CRÔNICA/VIDA E ARTE
TODOS NÓS,MUITOS ANOS DEPOIS… ( publicado no site Bahia em pauta, em 5 de julho de 2009)
Aparecida Torneros
Terminei minha sexta-feira, tomando chope na Lapa carioca, já noite alta, aliás, no sábado entrante, passava da meia noite, e eu estava ali, com duas outras “cinderelas”, amigas de profissão, ambas ex-alunas minhas, nos tempos, mais de 20 anos atrás, em que dava aulas de jornalismo, na universidade,e me tornava referência para meninas como elas, cheias de ideais e sonhos.
Vínhamos de uma palestra, dada pelo escritor moçambicano Mia Couto, num festival que se realiza no Rio, sobre o teatro da língua portuguesa. Ela própria, a afiada “flor do Lácio, inculta e bela”, mais uma vez, a pátria de nós todos, os escribas e falantes felizes de um idioma tão sensibilizante.
Na única pergunta que formulei ao poeta e palestrante do evento, incitei-o a discorrer sobre a sensação de ver textos seus traduzidos em mais de 20 idiomas e do quanto isso o agradava ou não. Ele foi humilde e direto: “Estou condenado a ser mesmo um escritor da língua portuguesa, não sei se as traduções são bem feitas, acho mesmo é que não, mas só consigo conferir em duas ou três línguas, e o que sinto é comum a todos os escritores, na verdade”. E seguiu nos impressionando com seu jeito bem humorado de falar dos anos da sua infância, da sua juventude engajada na revolução em Moçambique, na sua tarefa simples de escrever e dizer coisas da sua alma, no faz de conta que lhe atravessa a vida e faz dele um autor teatralizado e um poeta revisitado, tempos afora.
Antes, pela tarde, em trabalho de assessoria,eu tinha acompanhado meu chefe num debate sobre as favelas e bairros do Rio de Janeiro. Na mesa principal, encontrava-se o cineasta Nelson Pereira dos Santos e foi exibido trecho do seu antológico filme Rio 40 graus, de 1955. O sábio intelectual, do alto dos seus 81 anos, digno imortal que é da Academia Brasileira de Letras, contou sobre a realização daquela produção em preto e branco e se declarou emocionado ali, diante de uma platéia cheia de estudantes, professores e técnicos para discutir a realidade urbanísitica e social da cidade maravilhosa, sob o tema abordado no seu projeto de jovem que observou o comportamento do morador da favela dos anos 50, e o levou para o cinema com maestria e sensibilidade.

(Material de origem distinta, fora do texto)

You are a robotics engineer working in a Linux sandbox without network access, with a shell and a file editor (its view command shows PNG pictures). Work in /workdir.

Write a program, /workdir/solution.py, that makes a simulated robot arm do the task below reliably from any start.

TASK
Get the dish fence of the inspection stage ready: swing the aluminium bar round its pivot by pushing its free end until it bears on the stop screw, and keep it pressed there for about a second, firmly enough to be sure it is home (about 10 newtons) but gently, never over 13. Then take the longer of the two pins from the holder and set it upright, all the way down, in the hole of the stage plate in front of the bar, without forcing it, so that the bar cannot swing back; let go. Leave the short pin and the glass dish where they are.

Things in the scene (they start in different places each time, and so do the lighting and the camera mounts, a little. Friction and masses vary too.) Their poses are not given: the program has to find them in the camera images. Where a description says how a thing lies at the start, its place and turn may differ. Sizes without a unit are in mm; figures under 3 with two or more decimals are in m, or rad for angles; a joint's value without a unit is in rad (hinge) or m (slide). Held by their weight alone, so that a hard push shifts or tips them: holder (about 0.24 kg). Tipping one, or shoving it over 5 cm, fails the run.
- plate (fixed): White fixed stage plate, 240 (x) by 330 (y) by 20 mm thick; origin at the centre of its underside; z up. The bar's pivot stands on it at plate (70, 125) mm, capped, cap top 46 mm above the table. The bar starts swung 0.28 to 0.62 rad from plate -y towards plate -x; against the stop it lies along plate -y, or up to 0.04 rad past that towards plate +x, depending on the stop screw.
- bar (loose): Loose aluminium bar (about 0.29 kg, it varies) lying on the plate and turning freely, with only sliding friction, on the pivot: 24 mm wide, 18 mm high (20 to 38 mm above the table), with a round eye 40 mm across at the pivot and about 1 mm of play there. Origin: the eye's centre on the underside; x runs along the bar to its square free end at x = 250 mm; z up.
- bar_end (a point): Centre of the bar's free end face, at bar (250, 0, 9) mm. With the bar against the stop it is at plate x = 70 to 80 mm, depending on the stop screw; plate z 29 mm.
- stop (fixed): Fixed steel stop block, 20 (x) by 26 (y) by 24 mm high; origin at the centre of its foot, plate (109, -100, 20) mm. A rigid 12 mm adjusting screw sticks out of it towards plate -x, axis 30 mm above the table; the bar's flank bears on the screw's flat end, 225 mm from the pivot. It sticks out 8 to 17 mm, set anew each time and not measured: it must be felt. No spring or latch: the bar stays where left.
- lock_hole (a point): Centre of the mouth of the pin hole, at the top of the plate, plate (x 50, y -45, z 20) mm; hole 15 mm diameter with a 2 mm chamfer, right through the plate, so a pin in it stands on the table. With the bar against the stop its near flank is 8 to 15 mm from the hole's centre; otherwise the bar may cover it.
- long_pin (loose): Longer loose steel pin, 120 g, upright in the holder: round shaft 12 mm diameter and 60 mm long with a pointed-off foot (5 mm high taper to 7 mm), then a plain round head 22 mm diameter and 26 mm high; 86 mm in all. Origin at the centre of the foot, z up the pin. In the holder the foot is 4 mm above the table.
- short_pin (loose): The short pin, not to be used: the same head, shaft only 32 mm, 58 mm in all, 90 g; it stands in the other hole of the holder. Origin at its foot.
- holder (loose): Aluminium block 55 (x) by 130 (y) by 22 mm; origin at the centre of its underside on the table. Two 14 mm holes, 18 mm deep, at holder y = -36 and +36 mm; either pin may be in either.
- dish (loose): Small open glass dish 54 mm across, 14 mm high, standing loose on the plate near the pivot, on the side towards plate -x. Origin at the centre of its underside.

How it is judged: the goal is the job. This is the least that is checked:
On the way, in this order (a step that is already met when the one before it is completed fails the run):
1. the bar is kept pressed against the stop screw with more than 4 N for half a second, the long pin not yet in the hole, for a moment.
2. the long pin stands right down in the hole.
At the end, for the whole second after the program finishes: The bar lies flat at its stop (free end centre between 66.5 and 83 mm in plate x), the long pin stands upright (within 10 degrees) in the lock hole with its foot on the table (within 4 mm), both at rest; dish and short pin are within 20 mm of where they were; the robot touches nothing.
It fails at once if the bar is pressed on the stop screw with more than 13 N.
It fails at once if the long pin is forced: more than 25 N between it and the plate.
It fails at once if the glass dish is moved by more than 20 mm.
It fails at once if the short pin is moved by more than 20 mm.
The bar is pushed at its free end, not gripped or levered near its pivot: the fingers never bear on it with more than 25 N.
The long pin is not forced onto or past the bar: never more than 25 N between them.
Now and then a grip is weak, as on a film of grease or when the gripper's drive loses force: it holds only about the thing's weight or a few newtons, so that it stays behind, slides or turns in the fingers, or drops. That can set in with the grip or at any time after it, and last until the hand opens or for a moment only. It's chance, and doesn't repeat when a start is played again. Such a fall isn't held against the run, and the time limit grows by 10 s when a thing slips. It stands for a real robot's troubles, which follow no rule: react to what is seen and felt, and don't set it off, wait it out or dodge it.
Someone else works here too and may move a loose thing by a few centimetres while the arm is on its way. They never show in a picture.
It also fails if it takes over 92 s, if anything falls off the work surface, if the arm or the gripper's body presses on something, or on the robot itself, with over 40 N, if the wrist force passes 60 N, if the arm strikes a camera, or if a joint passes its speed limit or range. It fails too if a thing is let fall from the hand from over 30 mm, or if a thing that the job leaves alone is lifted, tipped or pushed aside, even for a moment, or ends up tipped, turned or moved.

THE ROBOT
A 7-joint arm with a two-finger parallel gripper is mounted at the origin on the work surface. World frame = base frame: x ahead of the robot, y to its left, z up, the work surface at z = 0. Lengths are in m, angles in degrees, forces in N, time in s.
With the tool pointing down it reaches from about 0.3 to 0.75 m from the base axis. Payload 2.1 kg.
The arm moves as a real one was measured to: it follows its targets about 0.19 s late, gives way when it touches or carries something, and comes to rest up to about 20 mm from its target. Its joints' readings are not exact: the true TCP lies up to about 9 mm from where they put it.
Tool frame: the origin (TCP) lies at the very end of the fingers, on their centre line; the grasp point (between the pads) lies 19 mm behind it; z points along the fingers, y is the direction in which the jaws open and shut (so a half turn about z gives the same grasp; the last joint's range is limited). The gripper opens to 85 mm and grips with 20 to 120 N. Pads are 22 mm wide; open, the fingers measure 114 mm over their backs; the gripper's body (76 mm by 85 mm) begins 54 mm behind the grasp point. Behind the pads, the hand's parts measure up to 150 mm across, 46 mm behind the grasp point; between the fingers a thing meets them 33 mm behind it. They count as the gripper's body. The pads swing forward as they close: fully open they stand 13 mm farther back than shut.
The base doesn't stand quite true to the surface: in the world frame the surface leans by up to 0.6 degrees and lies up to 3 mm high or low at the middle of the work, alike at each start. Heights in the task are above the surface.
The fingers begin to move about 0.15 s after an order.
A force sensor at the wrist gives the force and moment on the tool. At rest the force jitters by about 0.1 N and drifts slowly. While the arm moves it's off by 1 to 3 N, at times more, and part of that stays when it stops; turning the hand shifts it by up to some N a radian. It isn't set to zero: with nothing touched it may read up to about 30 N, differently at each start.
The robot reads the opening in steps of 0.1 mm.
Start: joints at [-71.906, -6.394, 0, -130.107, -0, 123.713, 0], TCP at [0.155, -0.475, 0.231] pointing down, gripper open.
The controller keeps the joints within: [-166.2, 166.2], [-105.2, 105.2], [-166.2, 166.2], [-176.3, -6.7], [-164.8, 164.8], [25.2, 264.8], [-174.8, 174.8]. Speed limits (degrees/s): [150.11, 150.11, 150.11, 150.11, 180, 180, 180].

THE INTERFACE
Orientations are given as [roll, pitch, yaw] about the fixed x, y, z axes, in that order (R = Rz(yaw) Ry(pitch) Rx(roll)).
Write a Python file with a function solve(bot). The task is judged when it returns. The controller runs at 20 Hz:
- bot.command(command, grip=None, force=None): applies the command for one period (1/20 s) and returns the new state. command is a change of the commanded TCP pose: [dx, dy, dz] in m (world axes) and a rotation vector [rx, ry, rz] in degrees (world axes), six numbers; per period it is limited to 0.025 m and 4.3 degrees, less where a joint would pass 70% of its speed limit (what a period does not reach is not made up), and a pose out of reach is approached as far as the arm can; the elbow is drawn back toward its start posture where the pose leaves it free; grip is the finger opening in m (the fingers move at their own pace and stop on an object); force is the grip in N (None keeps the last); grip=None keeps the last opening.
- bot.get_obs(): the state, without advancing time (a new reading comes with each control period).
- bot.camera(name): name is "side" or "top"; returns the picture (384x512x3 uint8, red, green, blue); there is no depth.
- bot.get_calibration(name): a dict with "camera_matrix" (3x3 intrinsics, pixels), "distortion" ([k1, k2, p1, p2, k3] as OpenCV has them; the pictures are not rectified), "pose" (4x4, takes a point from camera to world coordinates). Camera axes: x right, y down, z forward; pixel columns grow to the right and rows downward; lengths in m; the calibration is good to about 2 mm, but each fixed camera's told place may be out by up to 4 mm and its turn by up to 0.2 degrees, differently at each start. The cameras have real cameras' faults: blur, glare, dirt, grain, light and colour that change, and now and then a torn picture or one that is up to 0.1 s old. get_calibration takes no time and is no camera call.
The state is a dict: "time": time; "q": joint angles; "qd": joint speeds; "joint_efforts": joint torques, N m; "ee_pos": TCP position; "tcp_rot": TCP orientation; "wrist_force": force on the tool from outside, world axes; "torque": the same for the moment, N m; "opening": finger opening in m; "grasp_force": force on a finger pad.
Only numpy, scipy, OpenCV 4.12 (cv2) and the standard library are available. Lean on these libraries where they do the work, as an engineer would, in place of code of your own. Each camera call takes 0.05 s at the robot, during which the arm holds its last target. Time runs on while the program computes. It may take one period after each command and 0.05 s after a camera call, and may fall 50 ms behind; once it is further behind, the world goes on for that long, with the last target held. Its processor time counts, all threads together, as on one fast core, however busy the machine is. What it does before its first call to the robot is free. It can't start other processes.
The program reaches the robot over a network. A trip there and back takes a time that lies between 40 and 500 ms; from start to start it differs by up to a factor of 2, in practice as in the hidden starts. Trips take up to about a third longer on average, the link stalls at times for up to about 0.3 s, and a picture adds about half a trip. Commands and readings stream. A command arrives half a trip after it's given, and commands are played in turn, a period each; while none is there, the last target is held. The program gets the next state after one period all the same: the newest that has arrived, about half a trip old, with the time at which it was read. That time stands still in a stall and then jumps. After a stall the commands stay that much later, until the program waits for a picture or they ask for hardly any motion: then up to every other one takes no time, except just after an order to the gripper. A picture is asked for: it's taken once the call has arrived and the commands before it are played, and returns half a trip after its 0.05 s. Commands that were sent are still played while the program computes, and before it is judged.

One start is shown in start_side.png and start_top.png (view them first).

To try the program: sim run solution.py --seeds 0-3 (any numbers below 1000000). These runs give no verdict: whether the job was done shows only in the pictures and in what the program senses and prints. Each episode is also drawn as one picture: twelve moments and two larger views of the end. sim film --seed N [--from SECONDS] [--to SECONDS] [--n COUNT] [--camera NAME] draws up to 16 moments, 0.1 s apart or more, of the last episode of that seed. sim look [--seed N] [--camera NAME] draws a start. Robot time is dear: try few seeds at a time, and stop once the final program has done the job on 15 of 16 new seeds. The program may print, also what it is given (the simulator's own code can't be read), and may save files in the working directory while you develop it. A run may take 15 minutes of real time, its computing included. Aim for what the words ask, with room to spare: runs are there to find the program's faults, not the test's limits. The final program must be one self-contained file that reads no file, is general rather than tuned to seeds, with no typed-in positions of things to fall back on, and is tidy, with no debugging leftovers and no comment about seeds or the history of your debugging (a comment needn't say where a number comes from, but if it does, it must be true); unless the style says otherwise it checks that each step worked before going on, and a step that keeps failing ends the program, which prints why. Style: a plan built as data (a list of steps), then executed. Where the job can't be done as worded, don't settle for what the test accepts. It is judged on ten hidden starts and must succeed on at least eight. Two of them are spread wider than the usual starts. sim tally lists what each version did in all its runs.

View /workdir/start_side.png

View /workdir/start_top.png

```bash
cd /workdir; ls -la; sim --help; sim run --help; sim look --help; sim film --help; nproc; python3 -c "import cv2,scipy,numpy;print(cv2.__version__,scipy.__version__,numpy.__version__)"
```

Aproveitei o intervalo do café e fui até ele. Conversamos aquele tipo de conversa que une pessoas de várias gerações em torno de um só tema…o tempo… tantos anos depois… eu fora aluna dele, nos anos 70, na Universidade Federal Fluminense, quando ele rodou com a participação dos alunos, “Como era gostoso o meu francês”.
Nos poucos minutos do nosso papo informal, Nelson me contou que foi à França em maio último para festejar seus 60 anos de Paris, pois lá chegou em 1949, às vésperas de completar os 21 anos para estudar, com bolsa do governo francês.
Trocamos algumas confidências sobre o encantamento da cidade francesa, eu lhe falei dos mistérios que quero ainda desvendar por lá, e que acabei de ter meu primeiro contato com o lugar dos sonhos de tantas gerações, mas vou voltar, com calma e descobrir um a um, segundo meu coração indica e minha alma clama.
Contei-lhe que já me matriculei num curso de francês, para preparar-me melhor e viver algum tempo a partir da minha próxima aposentadoria, bem ali, no ponto de encontro da minha juventude com a minha maturidade. Não lhe revelei, entretanto, que vou viver também o que estiver ao meu alcance, em termos de amor entre homem e mulher, já que tenho um namorado novo e ele vive por lá.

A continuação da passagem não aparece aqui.